総司は家へ帰りつくなり、縁側に坐り込んでしまった。
 半ば呆然としたまま帰ってきたのだが、未だ考えは纏まらない。
 だが、一つのことだけは確かだった。
 総司の記憶を奪ったのは、土方なのだ。あの時、飲まされた薬、土方が囁いた言葉……それらがすべてを示していた。
 何故だったのかということは、薄々勘づいていたが、そんなふうに考えたくなかった。
 そこまで、疎まれていたなどと。
 しかし、記憶のすべてを思い出した今となっては、目を背けようもない事実だった。


「……土方さんは、私が邪魔だった……」


 総司は縁側に坐り込んだまま、呆然と呟いた。

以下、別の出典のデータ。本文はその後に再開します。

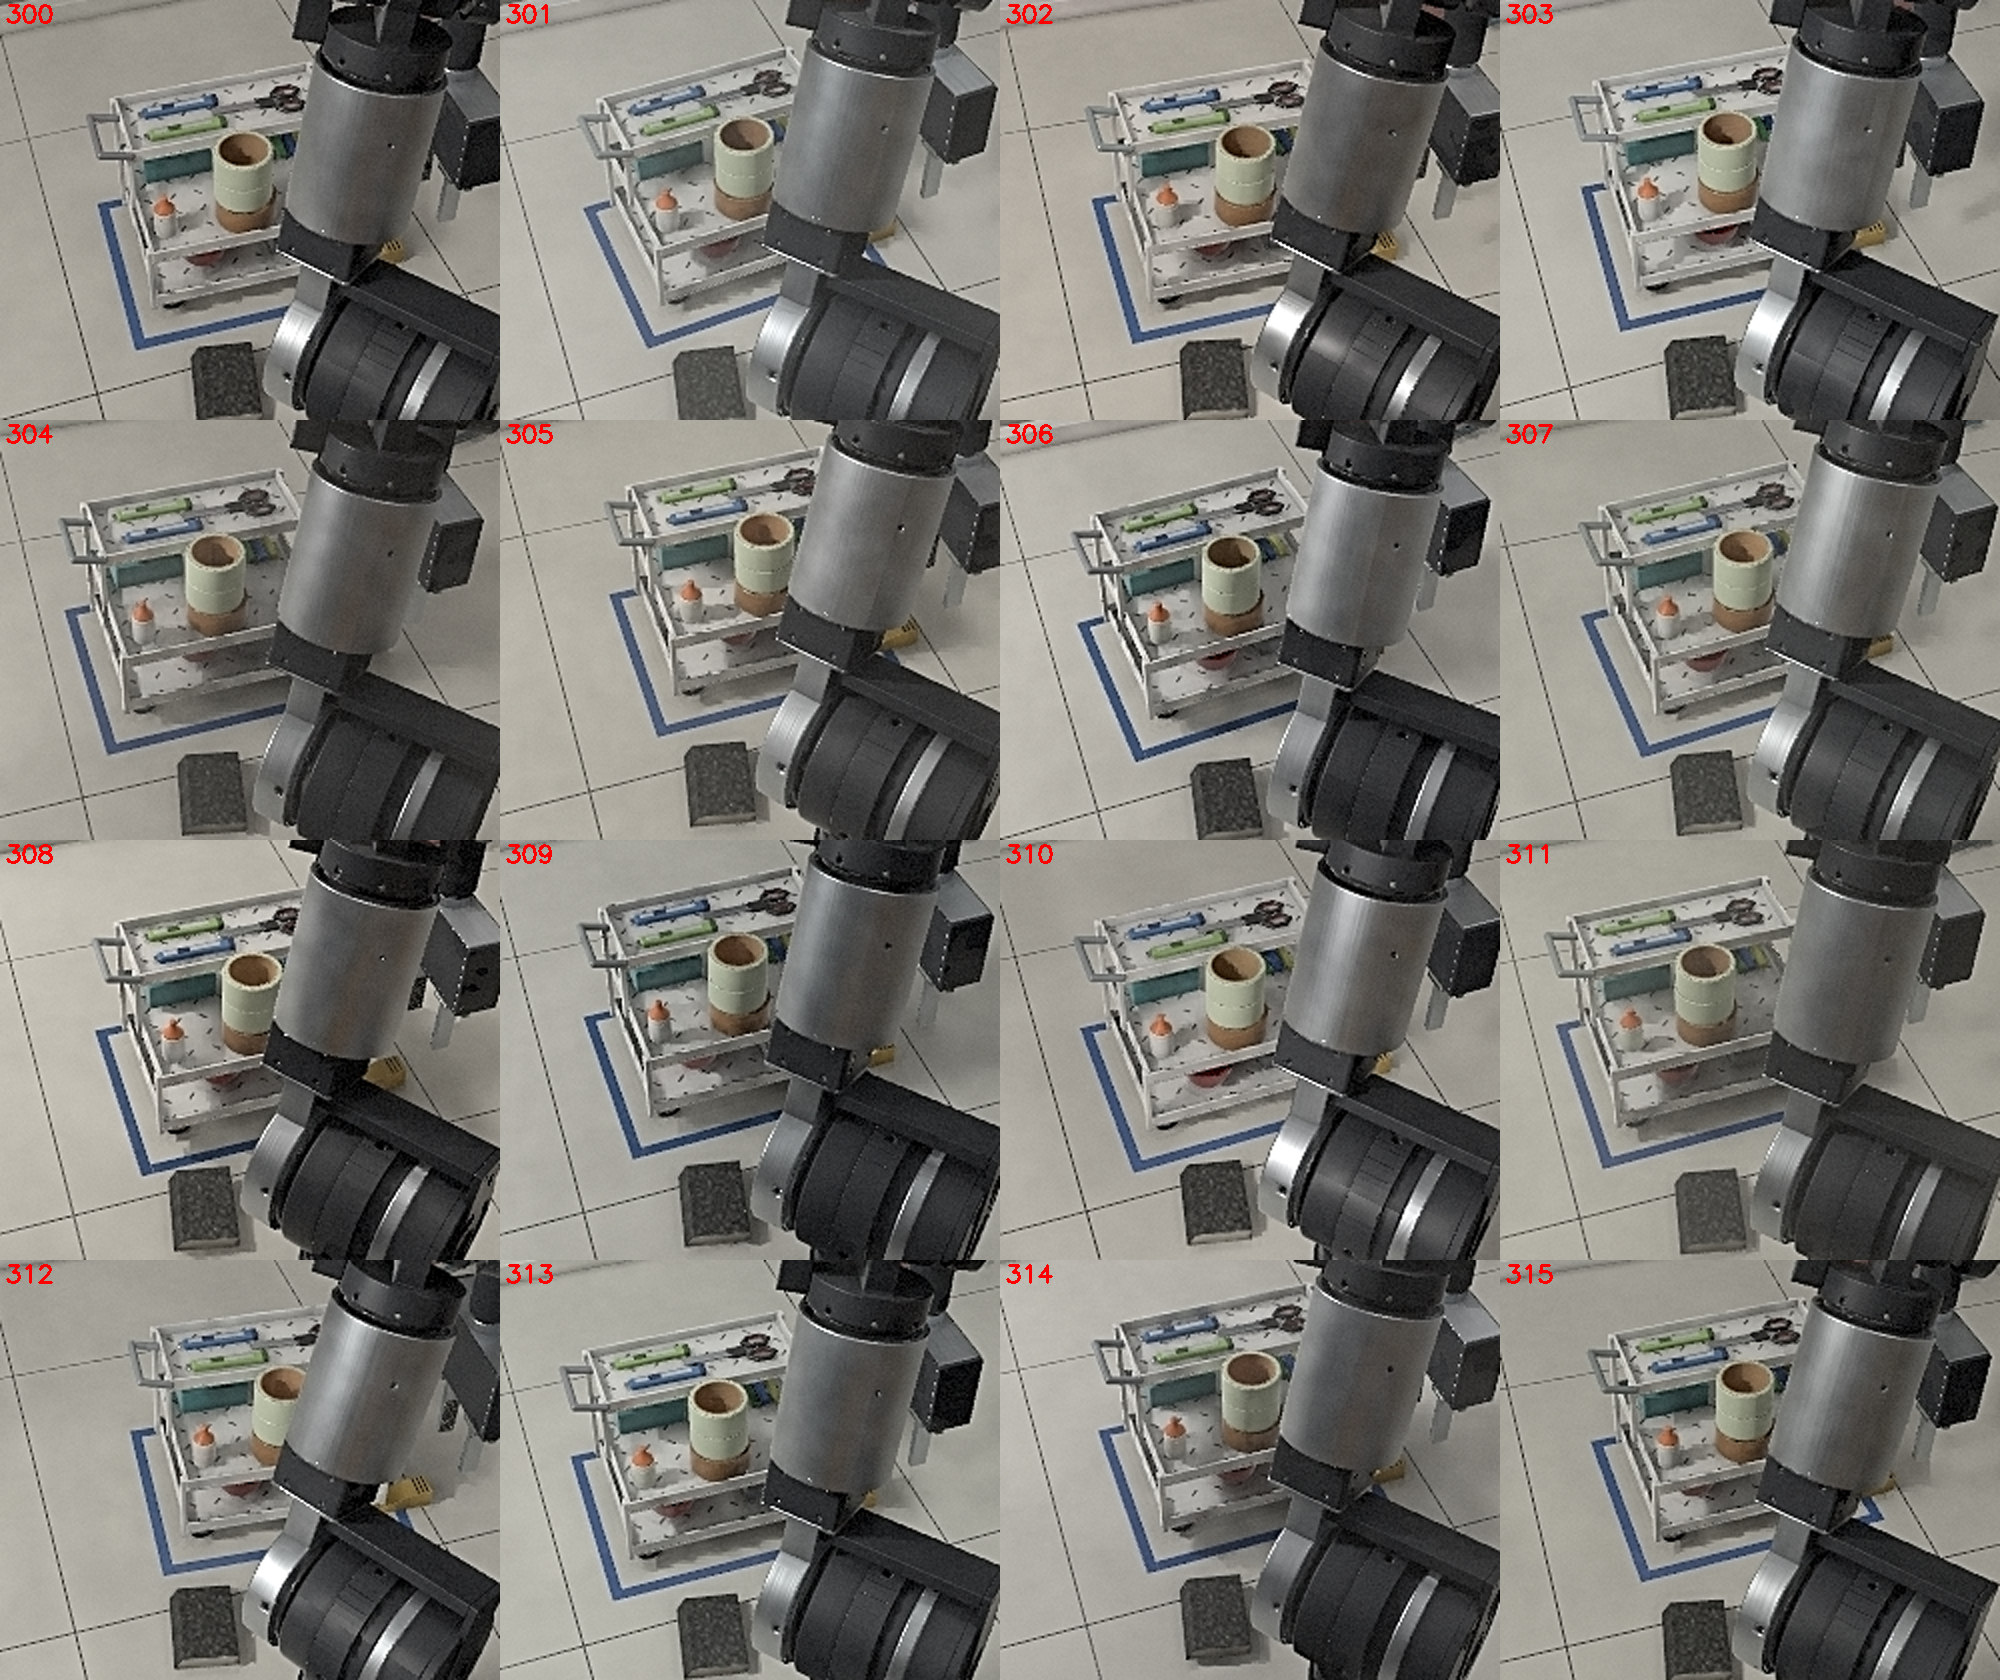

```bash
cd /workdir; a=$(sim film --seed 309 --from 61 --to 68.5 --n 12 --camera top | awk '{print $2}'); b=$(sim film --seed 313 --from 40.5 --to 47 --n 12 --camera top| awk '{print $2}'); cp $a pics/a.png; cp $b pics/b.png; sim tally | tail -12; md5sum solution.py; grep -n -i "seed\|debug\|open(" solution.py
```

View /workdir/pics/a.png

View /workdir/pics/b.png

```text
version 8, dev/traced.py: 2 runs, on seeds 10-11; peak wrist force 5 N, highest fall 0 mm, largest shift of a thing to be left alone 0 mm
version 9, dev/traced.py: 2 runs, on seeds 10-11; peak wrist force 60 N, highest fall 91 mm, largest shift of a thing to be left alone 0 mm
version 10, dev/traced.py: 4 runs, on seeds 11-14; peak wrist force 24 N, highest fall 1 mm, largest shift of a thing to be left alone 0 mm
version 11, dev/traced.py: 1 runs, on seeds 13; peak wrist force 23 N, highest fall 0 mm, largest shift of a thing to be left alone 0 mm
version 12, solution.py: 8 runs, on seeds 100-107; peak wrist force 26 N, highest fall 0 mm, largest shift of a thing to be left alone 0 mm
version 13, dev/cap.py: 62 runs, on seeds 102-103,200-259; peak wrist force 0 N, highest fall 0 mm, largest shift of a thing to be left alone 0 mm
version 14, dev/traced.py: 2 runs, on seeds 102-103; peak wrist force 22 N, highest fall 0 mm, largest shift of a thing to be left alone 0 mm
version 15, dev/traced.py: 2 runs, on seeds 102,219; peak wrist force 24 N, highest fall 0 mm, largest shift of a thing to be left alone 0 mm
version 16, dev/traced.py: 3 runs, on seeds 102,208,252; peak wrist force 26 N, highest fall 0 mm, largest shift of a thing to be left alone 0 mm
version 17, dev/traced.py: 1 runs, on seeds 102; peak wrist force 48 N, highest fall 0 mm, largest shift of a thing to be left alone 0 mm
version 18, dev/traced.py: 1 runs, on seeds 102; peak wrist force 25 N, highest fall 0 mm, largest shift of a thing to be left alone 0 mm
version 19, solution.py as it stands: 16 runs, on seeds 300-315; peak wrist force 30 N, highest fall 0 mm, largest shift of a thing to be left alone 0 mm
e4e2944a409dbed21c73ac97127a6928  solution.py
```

なめらかな頬を、大粒の涙がこぼれ落ちてゆく。


 それ程までに邪魔だったのか。
 すべての記憶を奪い、新撰組から追放してしまいたいほど、目障りだったのか。
 伊東と親交を深める総司に、土方が眉を顰めているのはわかっていた。
 隊内の対立、争いの中で、自分が重要な位置を占めており、彼が自分を欲していることも。むろん、それは総司が望む形ではなかったけれど。
 土方は総司を己の手駒にしようとし、それが不可能とわかると、記憶を奪い、存在そのものを消し去ったのだ。
 争いの中、伊東派につくのなら、いっそ抹殺した方がいいと判断したのか。
 だが、実際に殺す事は不可能だった。近藤の手前もある。
 だからこそ、記憶を奪ったのだ。総司からすべての記憶を奪い去り、新撰組から放り出した。
 探しているなど、嘘だった。総司を消し去ったのは、土方自身だったのだから。
 だが、ならば、どうして今になって優しくするのか。あんなに優しくして、愛しているなどと囁いて、土方に何か得することでもあるというのか。


 そこまで考えた総司は、はっと息を呑んだ。
 彼は、自分が記憶を取り戻すことを恐れているのだ。そんな事になれば、再び新撰組に総司は戻り、争いの火種になりかねない。
 それを恐れ、記憶が戻らぬか見張っているのだとしたら……。
「……っ」
 笑いがこみあげた。
 躯の内から、堪えようとしても笑いがこみあげてくる。
 惨めで、情けなくて、悲しくて。


 莫迦みたいだった。
 無邪気に、彼の言葉を、彼からあたえられる愛を信じて、幸せに酔いしれていた自分は、なんて愚かだったのか。
 だが、それでも信じたかったのだ。土方を心から愛しているからこそ、彼を信じたいと願っていたのに。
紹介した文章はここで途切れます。